The Exiled

Christopher Narozny's first novel, Jonah Man (2012), was a well-regarded story of an early 20th-century one-handed juggler cum drug courier and his fellow shady vaudevillians. His second, The Exiled, is such a leap across genres that it appears under the pseudonym Christopher Charles. Set amid the arroyos and piñons of New Mexico, it is the contemporary story of county homicide detective Wes Raney's investigation into a brutal triple murder at an isolated ranch outside Santa Fe. Raney is a former Brooklyn undercover cop who, 18 years earlier, worked the city armpit of mobsters, murder and dope. Alternating between the story of Raney's on-the-job fall into cocaine addiction and subsequent exile from the NYPD and his current dogged sleuthing, Charles paints a graphic picture of Raney as a lonely man with a fine-tuned cop's intuition and a stubborn drug jones.

The Exiled is rich in side characters, like the New York capo's nephew--unpredictably violent, "like the chemical that makes fear was sucked from his brain"--or the waitress who "looked like she'd spent the first fifty years of her life smoking cigarettes while standing under a hot sun." But this is Raney's story.
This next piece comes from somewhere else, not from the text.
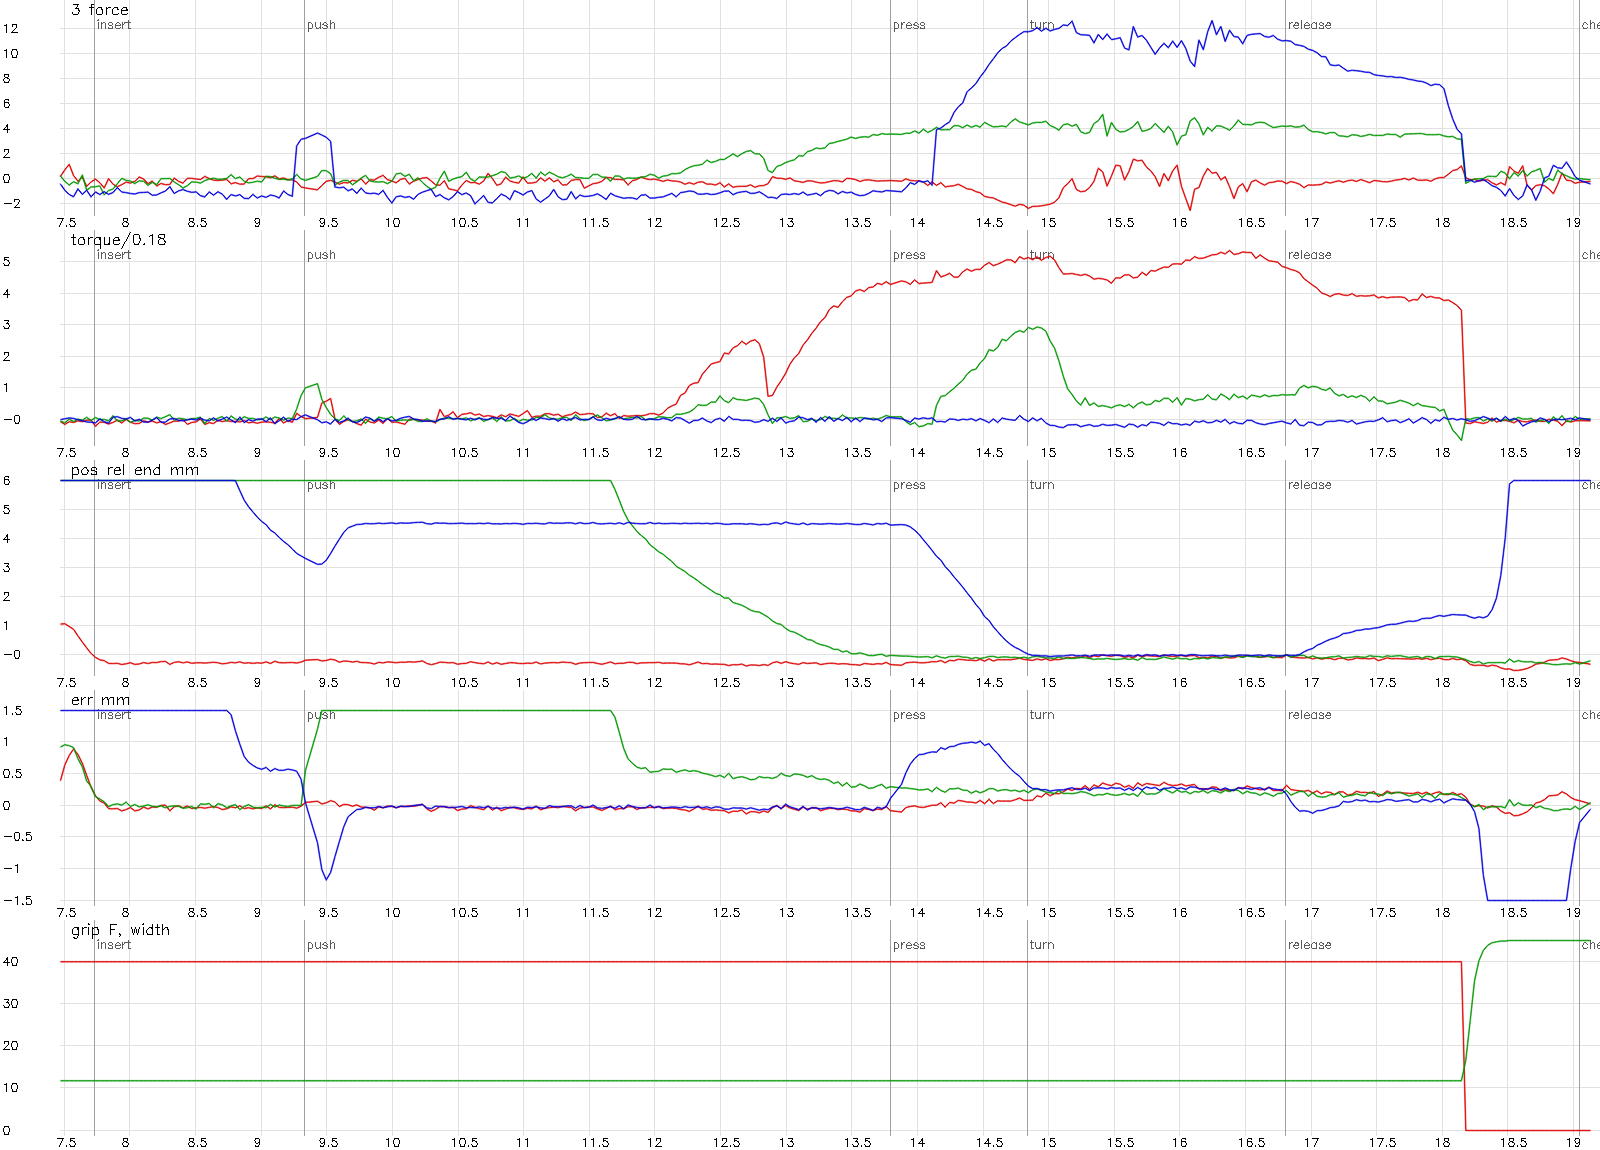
After several more killings, he tracks down the Mexican cartels and twisted locals behind the mayhem, but he never quite shakes the memories of his past. The Exiled is a fine piece of crime fiction with a keen sense of timing and character. Let's hope for another Raney novel soon--regardless of what name Narozny writes it under. --Bruce Jacobs, founding partner, Watermark Books & Cafe, Wichita, Kan.